Permettetemi prima di tutto una breve presentazione: Mingyur Rinpoche è un maestro di meditazione dei lignaggi Kagyu e Nyingma del buddhismo tibetano. Tra i suoi libri consiglierei due testi tradotti in Italiano: “Trasformare la Confusione in Chiarezza” e “Il Monaco Errante”. Quest’ultimo è un libro bellissimo che narra come alcuni anni fa è letteralmente fuggito dagli allori e onori di “Abate” che gli impedivano di avanzare nella pratica contemplativa e di superare le paure ataviche, scegliendo di vivere per quatto anni da mendicante vagabondo (super-mindtrekker!) tra le valli himalayane. Non è qualcosa facile da imitare per noi, ma nel nostro piccolo e nel tempo che ci è disponibile rappresenta un buon esempio da seguire, anche solo muovendoci da casa al lavoro o sdraiati in camera invece che in una grotta himalayana, e magari ogni tanto lasciandoci tutto alle spalle per qualche ora o qualche giorno per abbracciare la Natura.

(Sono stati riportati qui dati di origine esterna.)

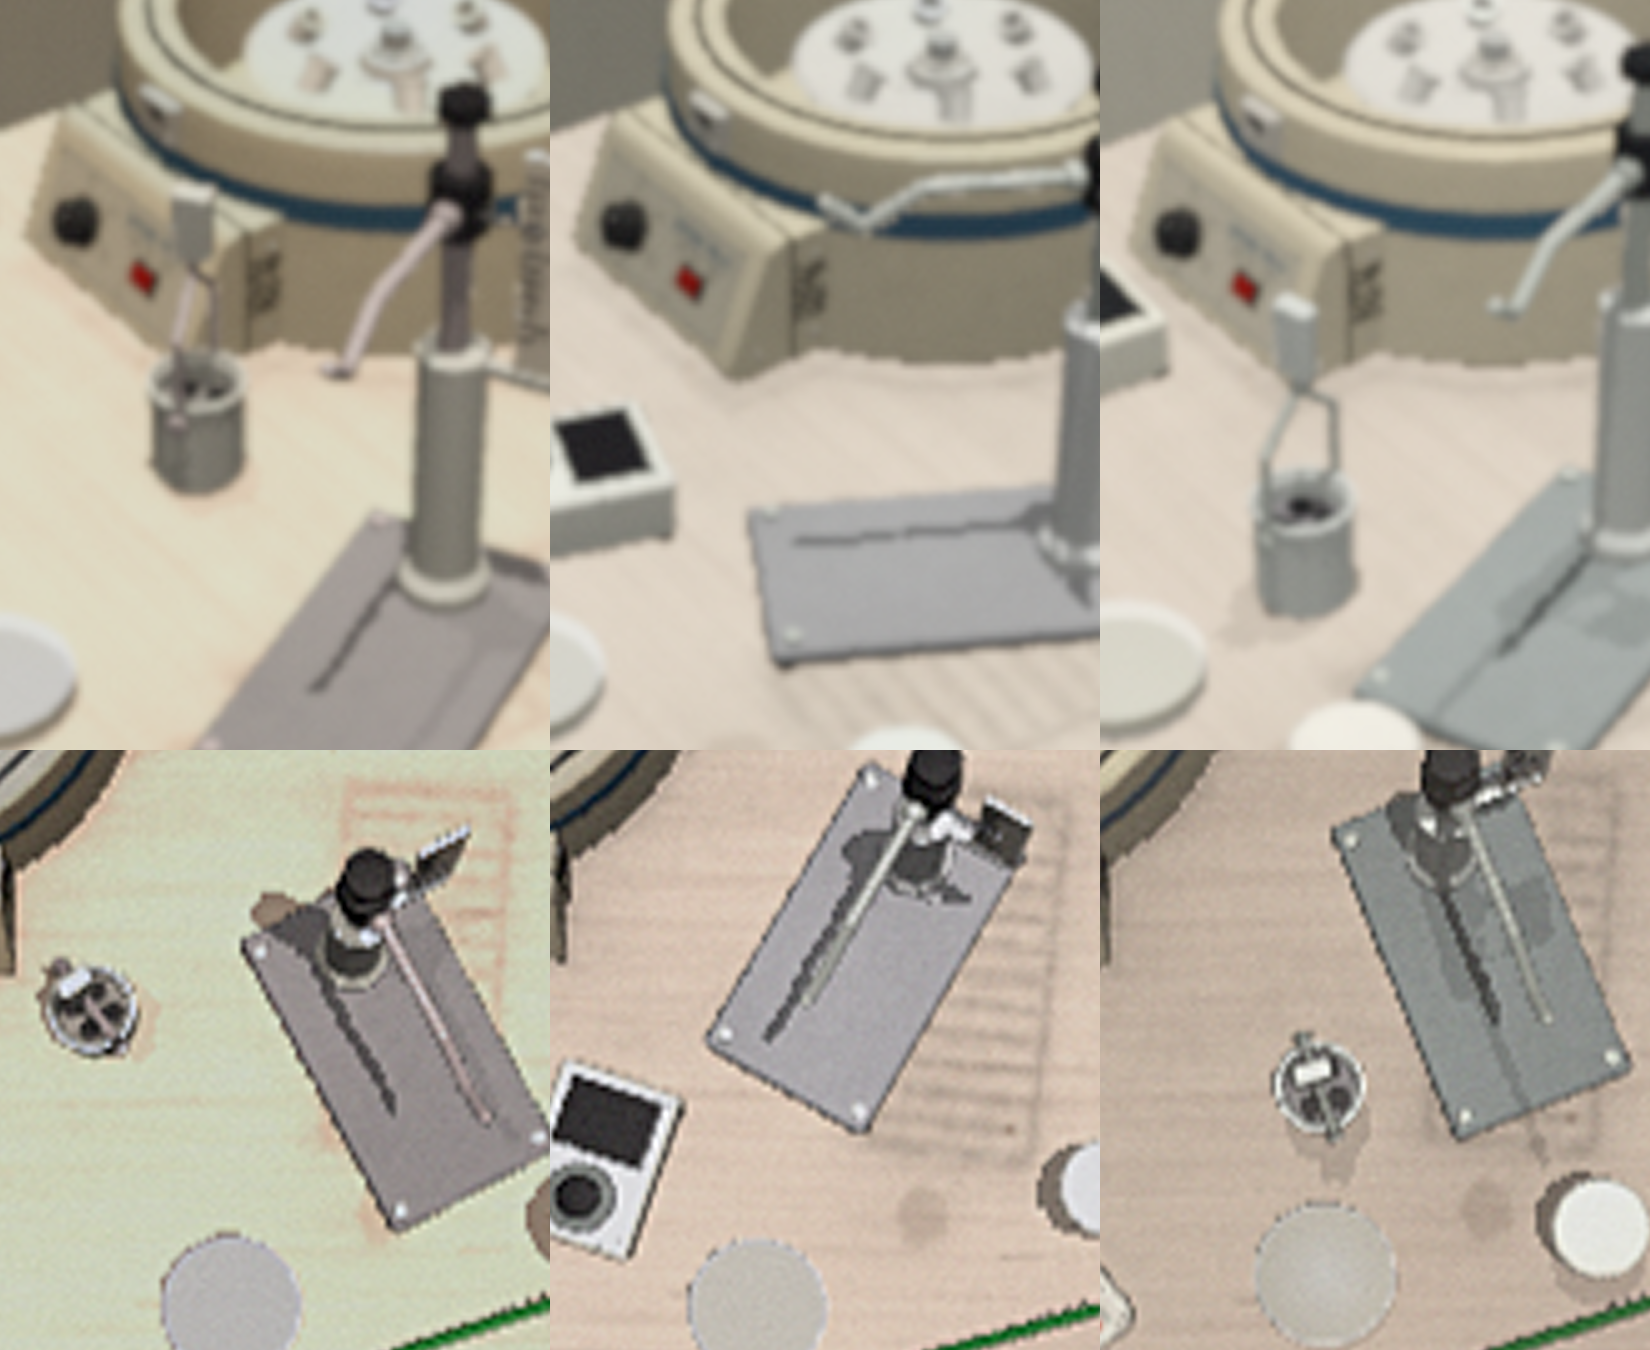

Ecco la traduzione, chiedo venia per i limiti di tempo che non mi hanno permesso di revisionarla come si deve:


“Nella mia infanzia ho sofferto di un'ansia terribile. Volevo disperatamente fuggire da essa o combatterla. Non so esattamente quale fosse la vera causa del mio panico, ma si manifestava in molti modi. Ero terrorizzato dalle tempeste di neve. Nella mio villaggio natale in Himalaya, l'inverno porta molte tempeste di neve. Ne ricordo una in particolare. Il vento era così intenso da far tremare la casa e mia madre mi trovò aggrappato al pilastro centrale della casa. "Cosa stai facendo?", mi chiese. Io risposi: "Devo salvarci da questo vento!". Mamma lo trovò molto divertente.

Non trovavo sollievo nemmeno in estate, con i suoi temporali pieni di tuoni e lampi. A volte andavamo anche nella valle di Kathmandu e avevo molta paura dei trasporti pubblici. Andavamo in autobus e a ogni sobbalzo anche il mio cuore sobbalzava. Il suono dei fuochi d'artificio era un incubo per me.

Ho provato tanti modi per gestire l'ansia: correre, giocare, scappare nelle grotte vicine per nascondermi. Ma niente funzionava. Anzi, ho imparato che l'avversione non fa altro che rendere l'ansia più grande, più forte e più solida.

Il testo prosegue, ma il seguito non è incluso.